Discovering sales opportunities with the help of AI
To all this uncovering unused potential an AI software company, with experience in sales forecastingIt was a company that could react quickly and could start working with the available data without months of preliminary study or integration process. The choice fell on Trendskout AI and Auto ML software platform.
The company had already been working for a long time with a Microsoft ERP package in which all transactions with customers over the past few years had been recorded. Since the Trendskout AI software has ready-made plug ins for common software systems and databases, the connection could be be realised quickly without custom programming. This was an important element in the choice of the Trendskout AI software.
The link with the data therefore went smoothly and the construction of the AI model could be started quickly. For this application, the Trendskout analysis "Sales Opportunity Detection"chosen. With this analysis, the Trendskout AI searches for patterns in historical data in order to make future projections. For this purpose, a sales forecasting model is built that relies on all available order data from the past. From this model, the Trendskout AI software then generates monthly forecast indicating which customers to focus on in order to achieve a guarantee optimal turnover.
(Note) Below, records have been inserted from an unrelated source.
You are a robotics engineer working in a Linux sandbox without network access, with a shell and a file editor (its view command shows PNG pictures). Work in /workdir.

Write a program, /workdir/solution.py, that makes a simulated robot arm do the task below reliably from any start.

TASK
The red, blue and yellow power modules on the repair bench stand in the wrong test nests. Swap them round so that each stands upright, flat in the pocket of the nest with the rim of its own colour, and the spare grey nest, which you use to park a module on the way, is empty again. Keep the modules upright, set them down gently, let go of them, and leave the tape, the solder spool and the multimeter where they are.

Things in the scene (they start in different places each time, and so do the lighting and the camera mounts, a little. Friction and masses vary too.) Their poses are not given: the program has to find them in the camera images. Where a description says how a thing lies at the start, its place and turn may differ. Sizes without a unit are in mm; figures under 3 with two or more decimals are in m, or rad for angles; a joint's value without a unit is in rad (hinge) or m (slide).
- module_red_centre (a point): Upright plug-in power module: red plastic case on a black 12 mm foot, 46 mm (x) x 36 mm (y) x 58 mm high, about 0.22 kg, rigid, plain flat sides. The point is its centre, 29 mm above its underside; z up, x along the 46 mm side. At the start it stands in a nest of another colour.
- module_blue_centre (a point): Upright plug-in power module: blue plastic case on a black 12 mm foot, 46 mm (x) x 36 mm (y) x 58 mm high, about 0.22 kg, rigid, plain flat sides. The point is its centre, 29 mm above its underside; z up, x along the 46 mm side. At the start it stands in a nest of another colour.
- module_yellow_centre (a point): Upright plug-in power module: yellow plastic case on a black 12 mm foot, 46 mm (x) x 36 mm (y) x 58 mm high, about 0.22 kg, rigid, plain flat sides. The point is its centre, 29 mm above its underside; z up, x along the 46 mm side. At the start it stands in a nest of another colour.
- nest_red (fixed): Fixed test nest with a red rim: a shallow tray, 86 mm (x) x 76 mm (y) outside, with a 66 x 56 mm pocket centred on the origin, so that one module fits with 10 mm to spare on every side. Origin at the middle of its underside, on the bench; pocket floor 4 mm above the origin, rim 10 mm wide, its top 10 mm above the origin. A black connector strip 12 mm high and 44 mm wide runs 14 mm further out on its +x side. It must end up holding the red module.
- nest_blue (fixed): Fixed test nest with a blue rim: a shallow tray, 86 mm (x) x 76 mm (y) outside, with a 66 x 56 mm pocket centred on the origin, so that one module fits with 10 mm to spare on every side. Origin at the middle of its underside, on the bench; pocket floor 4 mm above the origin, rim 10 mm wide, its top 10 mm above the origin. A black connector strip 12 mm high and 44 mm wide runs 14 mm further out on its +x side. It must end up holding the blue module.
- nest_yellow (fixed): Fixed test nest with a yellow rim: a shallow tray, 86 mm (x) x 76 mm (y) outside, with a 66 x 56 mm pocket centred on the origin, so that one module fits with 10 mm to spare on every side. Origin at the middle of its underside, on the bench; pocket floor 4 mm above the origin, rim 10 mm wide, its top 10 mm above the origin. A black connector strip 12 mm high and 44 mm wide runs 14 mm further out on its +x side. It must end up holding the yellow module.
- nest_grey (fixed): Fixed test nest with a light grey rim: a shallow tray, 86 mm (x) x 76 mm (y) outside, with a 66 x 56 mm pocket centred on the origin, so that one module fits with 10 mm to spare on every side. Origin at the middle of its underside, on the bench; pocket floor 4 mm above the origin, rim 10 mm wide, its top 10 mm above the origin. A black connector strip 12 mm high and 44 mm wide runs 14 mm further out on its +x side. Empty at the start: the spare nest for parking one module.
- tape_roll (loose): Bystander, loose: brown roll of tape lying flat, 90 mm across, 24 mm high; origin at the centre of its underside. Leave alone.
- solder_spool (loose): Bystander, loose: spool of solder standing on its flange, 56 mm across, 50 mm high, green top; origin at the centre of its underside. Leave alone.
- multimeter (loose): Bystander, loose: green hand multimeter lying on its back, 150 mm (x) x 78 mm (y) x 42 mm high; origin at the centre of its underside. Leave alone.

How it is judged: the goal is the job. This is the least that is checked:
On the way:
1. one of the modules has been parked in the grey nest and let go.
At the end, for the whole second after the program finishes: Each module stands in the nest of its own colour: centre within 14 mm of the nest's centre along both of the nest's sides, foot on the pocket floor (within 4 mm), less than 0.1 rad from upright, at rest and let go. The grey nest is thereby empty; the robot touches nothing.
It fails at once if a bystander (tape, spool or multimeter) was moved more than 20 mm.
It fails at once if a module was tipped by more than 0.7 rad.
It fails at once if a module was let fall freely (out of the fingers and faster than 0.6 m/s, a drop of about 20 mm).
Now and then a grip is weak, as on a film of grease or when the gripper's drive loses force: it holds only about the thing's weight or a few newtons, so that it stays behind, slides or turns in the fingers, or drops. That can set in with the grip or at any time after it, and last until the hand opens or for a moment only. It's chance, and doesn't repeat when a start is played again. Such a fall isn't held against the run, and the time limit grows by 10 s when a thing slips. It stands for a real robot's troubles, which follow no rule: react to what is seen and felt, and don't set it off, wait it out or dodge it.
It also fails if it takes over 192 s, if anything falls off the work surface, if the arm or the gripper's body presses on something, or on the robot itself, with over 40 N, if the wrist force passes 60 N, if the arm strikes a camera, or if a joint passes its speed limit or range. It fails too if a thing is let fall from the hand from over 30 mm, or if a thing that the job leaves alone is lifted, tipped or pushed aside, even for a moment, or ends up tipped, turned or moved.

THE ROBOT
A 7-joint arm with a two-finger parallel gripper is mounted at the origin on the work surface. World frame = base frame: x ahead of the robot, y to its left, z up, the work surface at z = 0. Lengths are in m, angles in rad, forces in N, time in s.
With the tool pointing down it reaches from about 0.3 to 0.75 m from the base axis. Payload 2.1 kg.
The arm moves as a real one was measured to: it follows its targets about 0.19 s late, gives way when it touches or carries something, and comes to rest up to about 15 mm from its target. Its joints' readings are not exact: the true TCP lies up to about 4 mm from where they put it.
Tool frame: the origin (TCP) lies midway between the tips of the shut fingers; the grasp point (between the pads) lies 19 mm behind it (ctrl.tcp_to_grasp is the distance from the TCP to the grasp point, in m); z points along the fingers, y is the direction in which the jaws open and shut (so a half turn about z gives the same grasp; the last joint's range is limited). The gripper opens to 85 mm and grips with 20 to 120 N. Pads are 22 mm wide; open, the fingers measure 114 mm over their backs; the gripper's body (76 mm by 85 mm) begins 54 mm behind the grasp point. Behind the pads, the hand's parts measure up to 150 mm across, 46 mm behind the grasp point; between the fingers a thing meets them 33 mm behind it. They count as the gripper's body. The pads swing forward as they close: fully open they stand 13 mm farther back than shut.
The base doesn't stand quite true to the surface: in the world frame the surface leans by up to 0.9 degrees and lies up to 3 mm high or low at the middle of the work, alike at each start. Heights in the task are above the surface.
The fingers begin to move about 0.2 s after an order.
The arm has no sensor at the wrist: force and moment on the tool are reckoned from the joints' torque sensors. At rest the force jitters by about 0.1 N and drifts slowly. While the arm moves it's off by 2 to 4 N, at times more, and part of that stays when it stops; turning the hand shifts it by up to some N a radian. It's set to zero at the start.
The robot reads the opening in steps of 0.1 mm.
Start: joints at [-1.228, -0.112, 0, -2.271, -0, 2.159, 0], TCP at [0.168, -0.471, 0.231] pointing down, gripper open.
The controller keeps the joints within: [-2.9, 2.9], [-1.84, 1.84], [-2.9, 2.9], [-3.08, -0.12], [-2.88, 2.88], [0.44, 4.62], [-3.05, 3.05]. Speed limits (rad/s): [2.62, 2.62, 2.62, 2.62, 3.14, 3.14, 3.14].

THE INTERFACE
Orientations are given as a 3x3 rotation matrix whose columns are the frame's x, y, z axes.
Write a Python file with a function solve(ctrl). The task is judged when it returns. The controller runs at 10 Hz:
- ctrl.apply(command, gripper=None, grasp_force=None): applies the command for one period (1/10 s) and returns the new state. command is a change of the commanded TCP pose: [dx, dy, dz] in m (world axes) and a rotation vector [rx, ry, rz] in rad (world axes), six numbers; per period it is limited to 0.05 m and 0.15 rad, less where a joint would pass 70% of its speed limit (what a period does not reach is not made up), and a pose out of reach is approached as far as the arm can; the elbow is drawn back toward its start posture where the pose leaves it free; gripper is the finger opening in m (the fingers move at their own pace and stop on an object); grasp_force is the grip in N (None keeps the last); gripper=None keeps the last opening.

Practical set-up of the AI application within the Trendskout flow
This analysis was set up according to the simple CONNECT – ANALYSIS – AUTOMATE flow that is characteristic of the Trendskout software. As training dates became a historical dataset chosen from Microsoft Dynamics which contained the transaction & order data over a period of 3 previous years. For the real time analyses and forecasts, as already mentioned, a connection was made with Microsoft Dynamics ERP.
As AI functionality, the "Sales Opportunity Detection"analysis chosen which already provided as standard is in Trendskout. Here, the Trendskout AI software generates a customised AI model based on the supplied data. During the configuration, you can choose over which period the machine should look at future opportunities. predict.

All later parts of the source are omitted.